Interfirst Mortgage has filed eight WARN notices affecting 8,983 workers across the United States between 2021 and 2022, making this a substantial workforce reduction event in the mortgage finance sector. The sheer volume of affected workers places this layoff activity among significant corporate restructuring events during this period, particularly notable given the relative concentration of filings within a two-year window.

The data reveals a company undergoing substantial workforce contraction, though the full picture remains partially obscured by incomplete records. Six of the eight notices lack clarity on whether the affected workers were displaced through facility closures or targeted layoffs, while only two notices are explicitly classified as layoffs. This ambiguity complicates analysis but does not diminish the material impact on nearly 9,000 individuals whose employment was disrupted. The Finance & Insurance sector classification confirms Interfirst Mortgage operates within an industry segment that experienced significant volatility during this period, though the company's specific circumstances warrant closer examination.

What emerges most strikingly from the aggregate numbers is the concentration pattern: while eight notices span two states, Illinois accounts for an overwhelming 99.1 percent of the affected workforce, with 8,906 workers losing employment across the state. North Carolina absorbed merely 77 workers, representing less than one percent of total displacement. This extreme geographic concentration suggests that Interfirst Mortgage's primary operational footprint and largest employment centers were concentrated in Illinois, making the state's economic impact from these layoffs substantially more pronounced than the company's minimal presence elsewhere.

Timeline and Pattern: A Compressed Restructuring

The temporal distribution of Interfirst Mortgage's layoff notices reveals a concentrated period of workforce reduction compressed into 24 months, with a notable acceleration in 2022. The 2021 period saw five notices affecting 2,917 workers, while 2022 produced three notices but displaced 6,066 workers—more than double the 2021 impact despite representing only three-fifths as many filing events. This pattern suggests the company encountered accelerating displacement pressure as 2022 progressed, or alternatively, that individual reduction events grew substantially larger in scale.

The largest discrete reduction events cluster around three specific dates in 2022: March 1st, June 1st, and November 1st each displaced 2,022 workers in an unspecified Illinois location. These three events alone account for 6,066 workers—exactly the entire 2022 total and comprising 67.5 percent of all workers affected across both years. The regularity of the March-June-November spacing, combined with the identical worker counts, suggests these may represent planned, staged reductions rather than reactive cuts to market conditions, though the pattern could also reflect data reporting artifacts or consolidated filings from multiple locations.
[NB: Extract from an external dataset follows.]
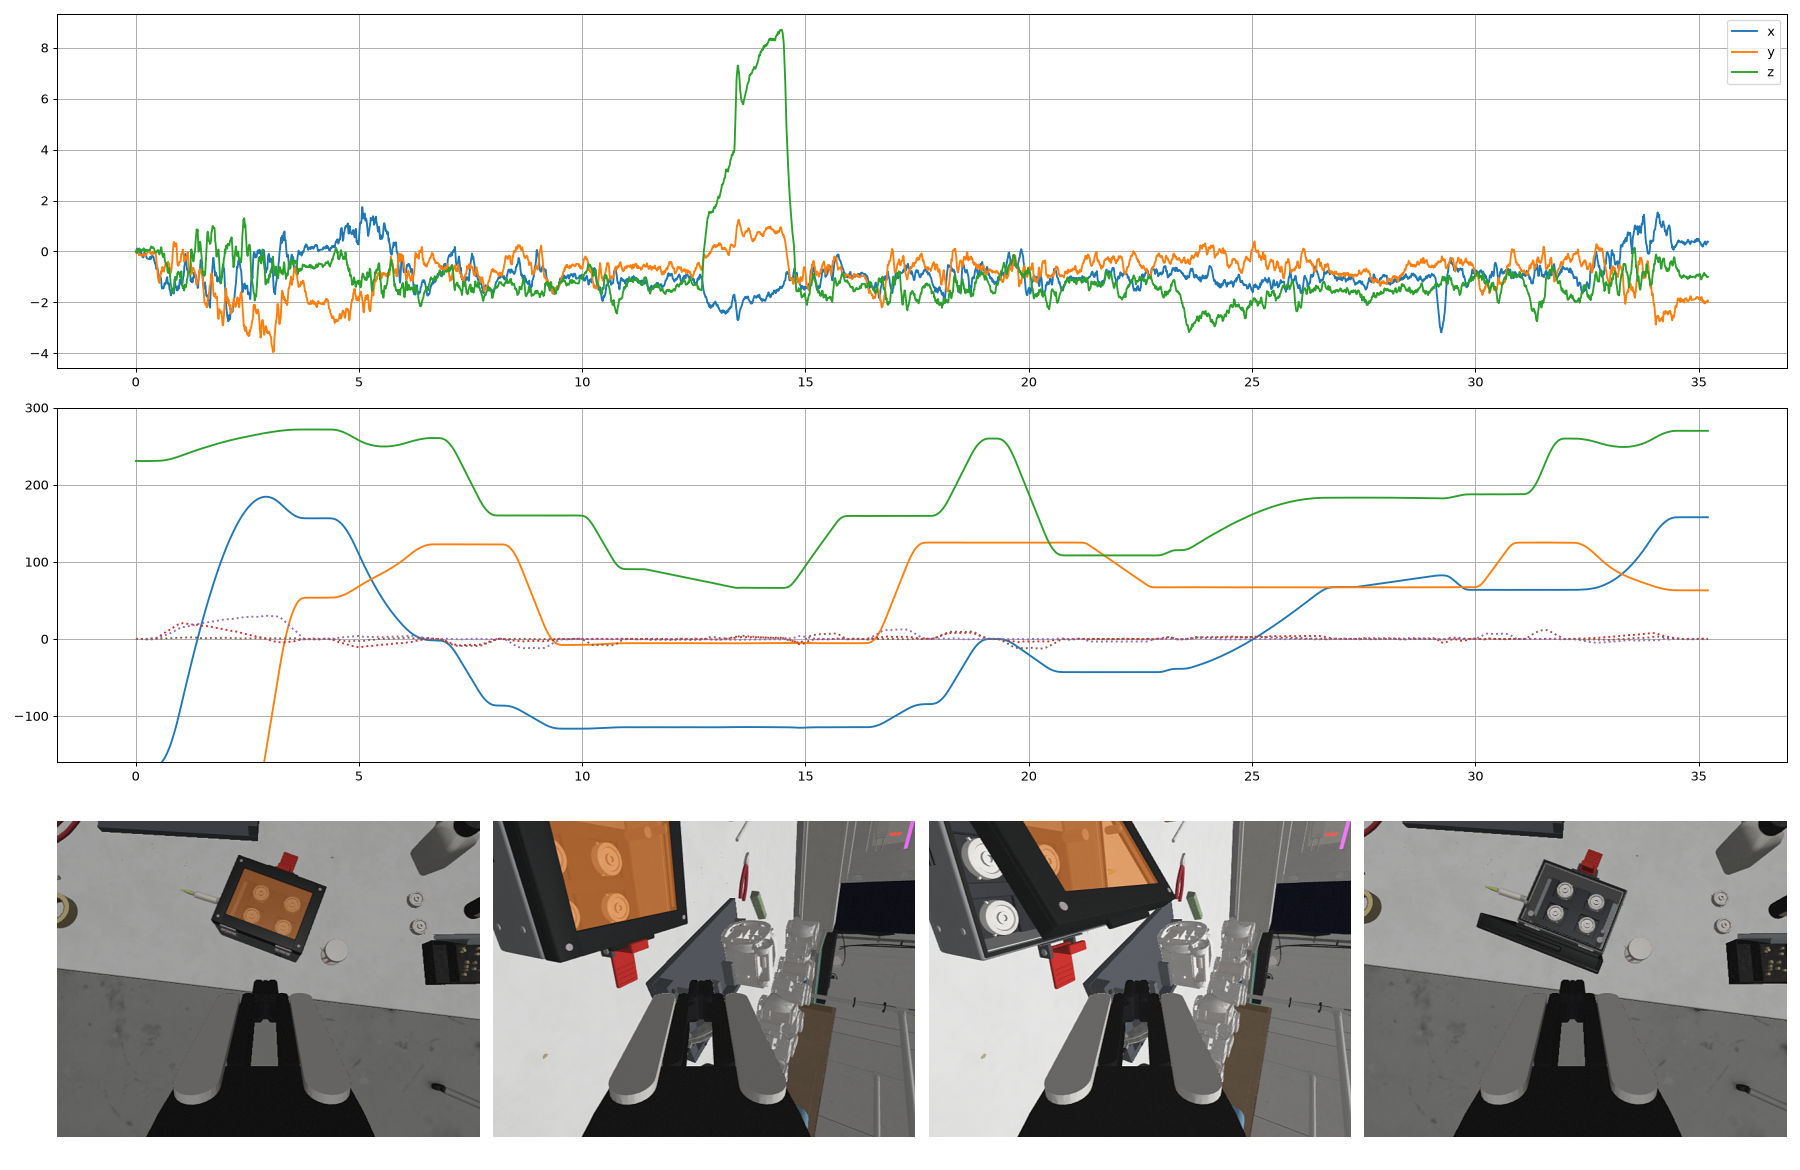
The 2021 timeline presents a different narrative. Two incidents occurred on November 18th, 2021, affecting workers in three distinct locations: Des Plaines, Illinois (544 workers), Rosemont, Illinois (274 workers), and an unspecified location in North Carolina (77 workers), totaling 895 workers in a single day. These simultaneous notices across multiple locations suggest a coordinated workforce reduction initiative rather than organic, location-specific adjustments. A fourth 2022 event from November 1st—four-year-old data now—affected an additional 2,022 workers in an unknown Illinois location, indicating November as a critical restructuring month for the company across multiple years.

Geographic Footprint: Illinois Dominance and Limited Diversification

Interfirst Mortgage's workforce footprint reveals extreme geographic concentration, with Illinois hosting 99.1 percent of all affected workers. Within Illinois, the identifiable locations include Des Plaines (544 workers in November 2021) and Rosemont (274 workers in November 2021), representing 818 workers across two named cities. However, the remaining 8,088 Illinois workers affected by layoffs lack specific geographic attribution, appearing only as "Unknown, IL" in the dataset.

This geographic obscurity presents analytical challenges, but the broader pattern remains clear: Interfirst Mortgage concentrated its operations in Illinois, likely reflecting the state's significance as a financial services hub and the likely centralization of mortgage processing operations in northern Illinois near major metropolitan areas. The Des Plaines and Rosemont locations, both situated in the greater Chicago metropolitan area and close to O'Hare International Airport, suggest a corporate operations center focused on back-office mortgage processing and administration functions.

North Carolina's minimal footprint—77 workers, all affected in a single November 18th, 2021 layoff event—indicates a substantially smaller operational presence, possibly representing a regional sales office, secondary processing center, or specialized function rather than a major employment hub. The limited North Carolina involvement relative to Illinois concentration means that the economic impact on regional labor markets was dramatically uneven, with Illinois communities bearing the overwhelming burden of workforce displacement.

The lack of geographic specificity for 8,088 affected workers prevents detailed community-level impact assessment, yet the concentration in the Chicago metropolitan area suggests significant disruption to a single regional labor market where Interfirst Mortgage likely functioned as a meaningful employer within the financial services sector.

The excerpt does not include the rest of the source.